WCM Field Notes: The Skinny on JCR, CMIS and OSGi
The Content Management Interoperability Specification (CMIS) is an OASIS project started in 2008 and driven by a number of medium and large content management vendors (i.e., Alfresco, Day, EMC, Fatwire, IBM, Microsoft, Open Text and others).
At this point I'm assuming that most readers have basic familiarity with CMIS. But for those that don't, have a look at the informative JCR loves CMIS presentation by Nuescheler and review the CMSWire coverage here. If you're feeling ambitious, you can take the deep dive on the OASIS project website.
For the purposes of this article, let’s define CMIS as an interoperability specification for interacting with document-centric content repositories via HTTP-based protocols.
To keep ourselves on the straight and narrow, focus on the oft overlooked word interoperability in the CMIS acronym. Keep in mind that the aim of CMIS is to allow diverse systems to interoperate.

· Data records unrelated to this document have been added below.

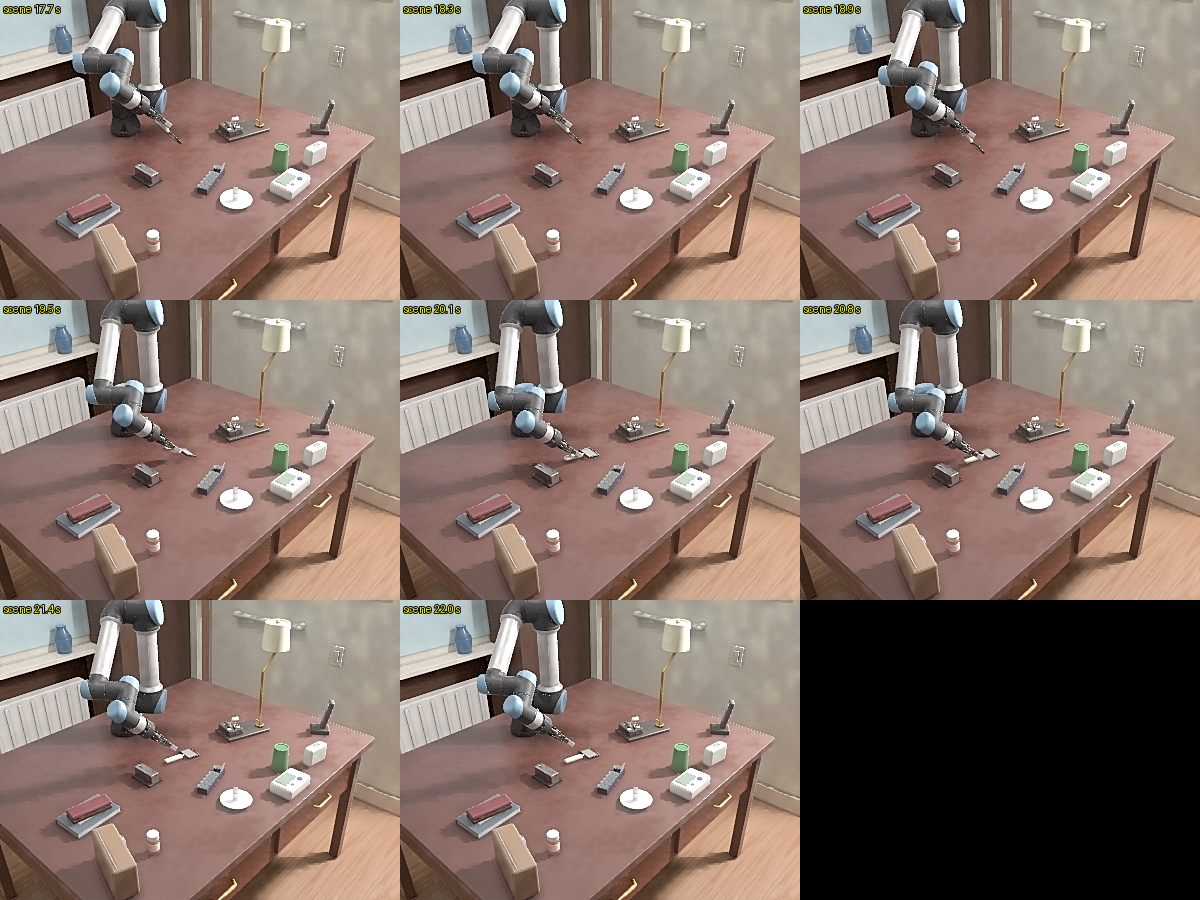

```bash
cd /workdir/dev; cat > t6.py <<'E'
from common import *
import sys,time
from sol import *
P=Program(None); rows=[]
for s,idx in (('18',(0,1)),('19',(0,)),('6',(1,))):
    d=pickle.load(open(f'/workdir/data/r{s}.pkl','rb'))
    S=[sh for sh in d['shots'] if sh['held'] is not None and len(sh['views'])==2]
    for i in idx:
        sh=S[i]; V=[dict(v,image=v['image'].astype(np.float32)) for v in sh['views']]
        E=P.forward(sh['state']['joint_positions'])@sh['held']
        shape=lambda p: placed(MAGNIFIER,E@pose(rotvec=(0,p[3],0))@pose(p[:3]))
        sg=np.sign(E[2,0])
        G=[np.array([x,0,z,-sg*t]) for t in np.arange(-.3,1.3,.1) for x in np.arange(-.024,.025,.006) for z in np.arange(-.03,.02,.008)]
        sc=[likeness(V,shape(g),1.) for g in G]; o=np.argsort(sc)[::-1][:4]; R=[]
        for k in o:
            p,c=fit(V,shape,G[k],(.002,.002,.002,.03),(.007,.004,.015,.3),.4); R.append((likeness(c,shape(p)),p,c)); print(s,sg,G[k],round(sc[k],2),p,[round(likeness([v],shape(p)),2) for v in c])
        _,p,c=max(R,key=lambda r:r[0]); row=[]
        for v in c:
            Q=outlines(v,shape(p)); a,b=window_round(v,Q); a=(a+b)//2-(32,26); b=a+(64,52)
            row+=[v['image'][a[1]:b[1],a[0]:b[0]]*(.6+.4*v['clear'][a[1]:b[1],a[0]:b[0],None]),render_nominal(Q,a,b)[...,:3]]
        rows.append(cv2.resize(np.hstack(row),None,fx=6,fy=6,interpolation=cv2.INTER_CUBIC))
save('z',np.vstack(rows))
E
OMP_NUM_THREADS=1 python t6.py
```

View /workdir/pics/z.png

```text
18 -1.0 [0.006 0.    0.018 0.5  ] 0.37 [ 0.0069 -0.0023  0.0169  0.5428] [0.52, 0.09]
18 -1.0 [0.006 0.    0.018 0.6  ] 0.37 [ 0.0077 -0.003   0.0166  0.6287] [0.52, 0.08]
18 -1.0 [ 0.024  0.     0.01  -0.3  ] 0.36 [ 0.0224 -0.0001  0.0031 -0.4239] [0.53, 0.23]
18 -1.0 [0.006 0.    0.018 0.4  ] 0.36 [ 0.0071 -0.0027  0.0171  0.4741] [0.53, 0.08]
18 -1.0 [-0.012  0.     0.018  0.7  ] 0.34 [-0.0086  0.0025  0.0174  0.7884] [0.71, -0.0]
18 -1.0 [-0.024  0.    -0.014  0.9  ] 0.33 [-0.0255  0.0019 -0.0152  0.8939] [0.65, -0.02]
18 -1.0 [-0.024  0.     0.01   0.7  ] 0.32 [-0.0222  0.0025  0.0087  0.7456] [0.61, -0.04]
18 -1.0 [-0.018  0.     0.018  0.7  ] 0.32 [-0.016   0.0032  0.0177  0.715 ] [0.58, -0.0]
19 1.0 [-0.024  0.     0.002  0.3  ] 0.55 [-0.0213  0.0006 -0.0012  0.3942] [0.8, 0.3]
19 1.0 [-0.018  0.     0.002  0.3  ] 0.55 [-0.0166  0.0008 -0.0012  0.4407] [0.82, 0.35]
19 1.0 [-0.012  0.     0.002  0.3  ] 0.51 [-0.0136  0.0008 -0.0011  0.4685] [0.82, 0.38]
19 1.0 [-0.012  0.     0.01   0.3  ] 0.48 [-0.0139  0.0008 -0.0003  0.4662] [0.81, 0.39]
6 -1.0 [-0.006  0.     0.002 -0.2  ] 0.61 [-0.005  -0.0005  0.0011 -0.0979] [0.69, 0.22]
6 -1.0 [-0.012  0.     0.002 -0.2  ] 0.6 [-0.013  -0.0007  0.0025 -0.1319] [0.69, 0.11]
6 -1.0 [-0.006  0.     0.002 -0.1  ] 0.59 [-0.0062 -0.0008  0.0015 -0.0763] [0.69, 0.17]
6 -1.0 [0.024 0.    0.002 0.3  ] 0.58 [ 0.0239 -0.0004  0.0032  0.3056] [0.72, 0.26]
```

Further, CMIS is by definition a lowest common denominator specification — it only provides core functionality. And by being simple, it is meant to be easy for vendors to implement. In terms of its place in the standards world, CMIS is intended to complement JCR, not compete with it — JCRs are used as a systems internal repository, where as repositories interacted with via CMIS-compliant interfaces are typically supplementary.